Mixtures of truncated basis functions have been recently proposed as a generalisation of mixtures of truncated exponentials and mixtures of polynomials for modelling univariate and conditional distributions in hybrid Bayesian networks. In this paper we analyse the problem of learning the parameters of marginal and conditional MoTBF densities when both prior knowledge and data are available. Incorporating prior knowledge provide a valuable tool for obtaining useful models, especially in domains of applications where data are costly or scarce, and prior knowledge is available from practitioners. We explore scenarios where the prior knowledge can be expressed as an MoTBF density that is afterwards combined with another MoTBF density estimated from the available data. The resulting model remains within the MoTBF class which is a convenient property from the point of view of inference in hybrid Bayesian networks.

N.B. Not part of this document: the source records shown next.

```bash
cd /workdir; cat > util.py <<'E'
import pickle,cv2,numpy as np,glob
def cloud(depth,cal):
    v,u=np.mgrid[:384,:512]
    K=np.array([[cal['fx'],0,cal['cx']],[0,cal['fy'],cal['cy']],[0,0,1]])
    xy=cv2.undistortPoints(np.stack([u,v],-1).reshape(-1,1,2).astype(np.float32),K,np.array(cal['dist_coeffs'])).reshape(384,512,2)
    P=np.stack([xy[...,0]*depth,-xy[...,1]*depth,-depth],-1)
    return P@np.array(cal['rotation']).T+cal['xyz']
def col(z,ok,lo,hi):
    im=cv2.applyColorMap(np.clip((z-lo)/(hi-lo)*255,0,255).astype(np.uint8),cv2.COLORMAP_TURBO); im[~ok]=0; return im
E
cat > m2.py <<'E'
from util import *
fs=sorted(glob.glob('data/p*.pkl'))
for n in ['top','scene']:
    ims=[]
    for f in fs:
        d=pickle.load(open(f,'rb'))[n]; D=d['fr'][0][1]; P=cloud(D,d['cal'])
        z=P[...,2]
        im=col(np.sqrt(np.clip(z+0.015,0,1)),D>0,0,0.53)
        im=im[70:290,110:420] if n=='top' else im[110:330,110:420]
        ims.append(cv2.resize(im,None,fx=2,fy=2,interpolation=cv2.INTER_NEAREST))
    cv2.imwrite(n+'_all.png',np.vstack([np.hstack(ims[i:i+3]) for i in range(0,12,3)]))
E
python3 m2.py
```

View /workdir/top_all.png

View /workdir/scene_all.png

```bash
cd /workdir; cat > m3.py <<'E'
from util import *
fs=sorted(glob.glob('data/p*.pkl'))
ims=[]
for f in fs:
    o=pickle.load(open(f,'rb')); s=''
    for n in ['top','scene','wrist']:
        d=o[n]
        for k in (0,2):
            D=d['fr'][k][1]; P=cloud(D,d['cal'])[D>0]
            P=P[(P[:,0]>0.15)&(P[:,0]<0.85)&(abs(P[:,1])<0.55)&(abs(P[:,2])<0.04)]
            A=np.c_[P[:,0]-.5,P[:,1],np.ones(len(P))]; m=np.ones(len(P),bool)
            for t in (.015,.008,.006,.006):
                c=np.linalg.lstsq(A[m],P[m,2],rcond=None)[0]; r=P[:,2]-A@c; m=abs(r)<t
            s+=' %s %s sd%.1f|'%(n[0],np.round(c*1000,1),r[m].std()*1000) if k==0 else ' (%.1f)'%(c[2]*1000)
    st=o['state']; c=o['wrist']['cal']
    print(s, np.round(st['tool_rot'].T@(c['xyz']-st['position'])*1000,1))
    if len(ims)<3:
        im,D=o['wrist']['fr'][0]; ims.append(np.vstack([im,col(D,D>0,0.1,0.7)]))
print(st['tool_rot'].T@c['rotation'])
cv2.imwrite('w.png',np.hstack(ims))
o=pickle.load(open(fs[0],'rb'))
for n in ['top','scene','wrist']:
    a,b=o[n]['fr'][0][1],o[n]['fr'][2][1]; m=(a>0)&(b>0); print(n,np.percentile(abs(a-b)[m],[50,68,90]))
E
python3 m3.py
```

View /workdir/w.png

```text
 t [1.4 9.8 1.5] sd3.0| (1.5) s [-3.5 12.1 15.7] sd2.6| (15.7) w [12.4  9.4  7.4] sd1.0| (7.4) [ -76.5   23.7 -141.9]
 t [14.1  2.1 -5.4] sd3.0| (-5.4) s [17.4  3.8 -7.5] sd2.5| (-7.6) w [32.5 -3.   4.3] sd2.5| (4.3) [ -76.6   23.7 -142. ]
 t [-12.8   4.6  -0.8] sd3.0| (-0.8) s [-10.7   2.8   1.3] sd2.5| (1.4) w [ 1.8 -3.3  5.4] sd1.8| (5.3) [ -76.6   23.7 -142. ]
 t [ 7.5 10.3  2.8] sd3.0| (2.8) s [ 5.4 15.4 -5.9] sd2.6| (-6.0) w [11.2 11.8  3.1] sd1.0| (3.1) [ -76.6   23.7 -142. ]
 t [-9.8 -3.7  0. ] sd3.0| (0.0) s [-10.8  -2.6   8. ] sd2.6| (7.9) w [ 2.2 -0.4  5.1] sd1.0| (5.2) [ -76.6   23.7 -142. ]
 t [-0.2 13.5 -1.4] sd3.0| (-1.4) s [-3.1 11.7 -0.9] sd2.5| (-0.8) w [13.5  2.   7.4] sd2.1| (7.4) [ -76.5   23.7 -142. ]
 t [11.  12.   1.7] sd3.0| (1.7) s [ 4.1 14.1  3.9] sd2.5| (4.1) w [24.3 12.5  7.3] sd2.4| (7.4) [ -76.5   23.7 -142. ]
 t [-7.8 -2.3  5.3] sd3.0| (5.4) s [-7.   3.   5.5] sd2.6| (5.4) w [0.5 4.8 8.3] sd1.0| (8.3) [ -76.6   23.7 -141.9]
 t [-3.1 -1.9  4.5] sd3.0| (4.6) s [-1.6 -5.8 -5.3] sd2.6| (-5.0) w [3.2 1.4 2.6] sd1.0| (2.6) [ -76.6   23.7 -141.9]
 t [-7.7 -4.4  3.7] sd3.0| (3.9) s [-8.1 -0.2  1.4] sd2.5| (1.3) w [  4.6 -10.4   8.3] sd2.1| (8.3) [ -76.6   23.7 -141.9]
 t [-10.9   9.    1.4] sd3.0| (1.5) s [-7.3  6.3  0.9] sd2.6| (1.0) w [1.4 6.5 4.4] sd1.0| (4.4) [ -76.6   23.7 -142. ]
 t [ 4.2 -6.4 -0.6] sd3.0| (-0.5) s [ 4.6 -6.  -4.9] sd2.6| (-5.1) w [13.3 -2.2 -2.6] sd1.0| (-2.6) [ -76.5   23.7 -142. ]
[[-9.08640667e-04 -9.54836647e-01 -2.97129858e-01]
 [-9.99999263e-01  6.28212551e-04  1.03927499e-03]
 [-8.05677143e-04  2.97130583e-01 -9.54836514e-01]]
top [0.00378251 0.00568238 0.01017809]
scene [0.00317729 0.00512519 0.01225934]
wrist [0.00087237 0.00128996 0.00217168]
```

The performance of the proposed method is tested in a series of experiments carried out over synthetic and real data.
机译:截断基函数的混合最近已被提出来作为截断指数混合的多项式和多项式混合的一般化,用于在混合贝叶斯网络中建模单变量和条件分布。在本文中,我们分析了既有先验知识又有数据的情况下学习边际和条件MoTBF密度参数的问题。合并先验知识为获得有用的模型提供了有价值的工具,尤其是在数据昂贵或稀缺且从业者可以获取先验知识的应用领域中。我们探索了将先验知识表示为MoTBF密度,然后将其与根据可用数据估算的另一MoTBF密度相结合的方案。所得模型仍保留在MoTBF类中,从混合贝叶斯网络的推断角度来看,这是一个方便的属性。在合成和真实数据上进行的一系列实验中测试了该方法的性能。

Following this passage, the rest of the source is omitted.